Hypercharge and Weak Isospin
John C. Baez

May 12, 2003

Also available in PDF, Postscript and LaTeX

In the Standard Model, the weak and electromagnetic forces are two aspects of something called the `electroweak force', which is described by the group $\SU (2) \times \U (1)$. Curiously, it turns out that the familiar concept of `electric charge' is less fundamental than the concepts of `weak isospin' and `hypercharge'. The weak isospin of a particle describes how it transforms under $\SU (2)$, while its hypercharge describes how it transforms under $\U (1)$. The electric charge is computed in a funny way from these two!

In the following problems, you will examine how this works. The full symmetry group of the Standard Model is

$$\ISpin (3,1) \times \SU (3) \times \SU (2) \times \U (1),$$

but we will focus on the electroweak force, so we'll ignore $\ISpin (3,1)$ and $\SU (3)$ and only think of particles as irreps of $\SU (2) \times \U (1)$. You can read these irreps off the elementary particle chart at the end of this handout.

We begin by introducing bases for $\su (2)$ and $\u (1)$:

• The Lie algebra $\su (2)$ consists of traceless skew-adjoint $2 \times 2$ complex matrices, so it has a basis consisting of the matrices $\frac{i}{2}\sigma_j$, where
  
  $$% latex2html id marker 504 \sigma_1 = \left( \begin{array}{cc} 0 & 1 \\ 1 & 0 \end{array} \right)$$
  
  
  
  
  $$% latex2html id marker 505 \sigma_2 = \left( \begin{array}{cc} 0 & -i \\ i & 0 \end{array} \right)$$
  
  
  
  
  $$% latex2html id marker 506 \sigma_3 = \left( \begin{array}{cc} 1 & 0 \\ 0 & -1 \end{array} \right).$$
  
  

• The Lie algebra $\u (1)$ consists of skew-adjoint $1 \times 1$ complex matrices, which are the same as imaginary numbers. For these we choose the basis vector $\frac{i}{3}$.

In quantum theory, observables correspond to self-adjoint operators. Given any unitary representation $\rho$ of $\SU (2)$ on some Hilbert space, the above basis of $\su (2)$ gets mapped by $d\rho$ to skew-adjoint operators on that Hilbert space. Dividing these by $i$ we get self-adjoint operators called the three components of weak isospin: $I_1,I_2$ and $I_3$. In short:

$$% latex2html id marker 507 I_j = d\rho(\textstyle{\frac{1}{2}}\sigma_j)$$

where we have cancelled some factors of $i$ in a slightly underhanded manner.

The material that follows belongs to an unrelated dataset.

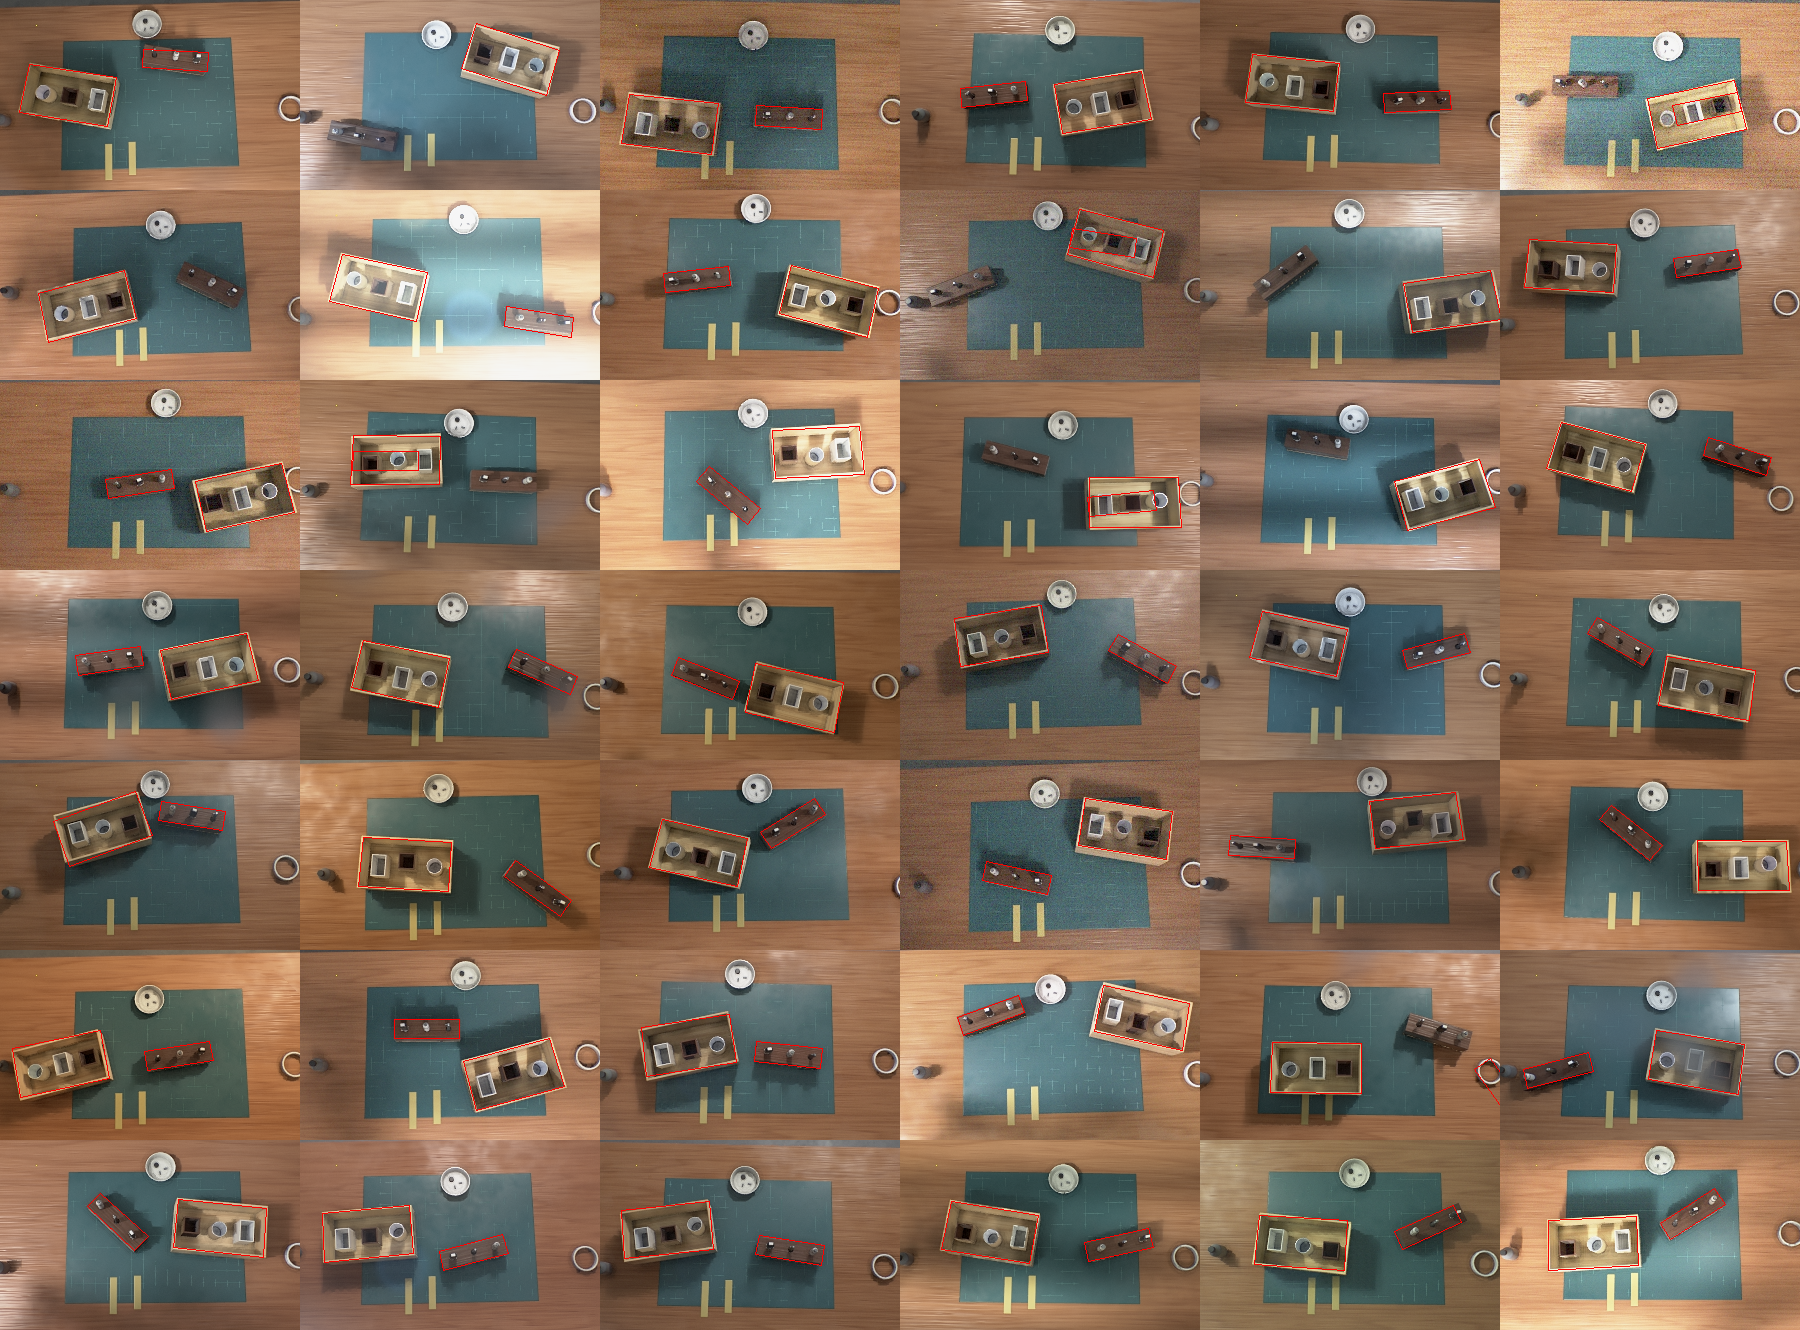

Similarly, given any unitary representation $\rho$ of $\U (1)$ on some Hilbert space, the above basis of $\U (1)$ gets mapped by $d\rho$ to a skew-adjoint operator. Dividing this by $i$ we get a self-adjoint operator called hypercharge, $Y$. In short:

$$Y = d\rho(\frac{1}{3}) .$$

Digression on History and Terminology

The following stuff is not strictly necessary for doing the homework. But if you want to understand the terms `isospin' and `hypercharge' and that weird factor of $\frac{1}{3}$, read this!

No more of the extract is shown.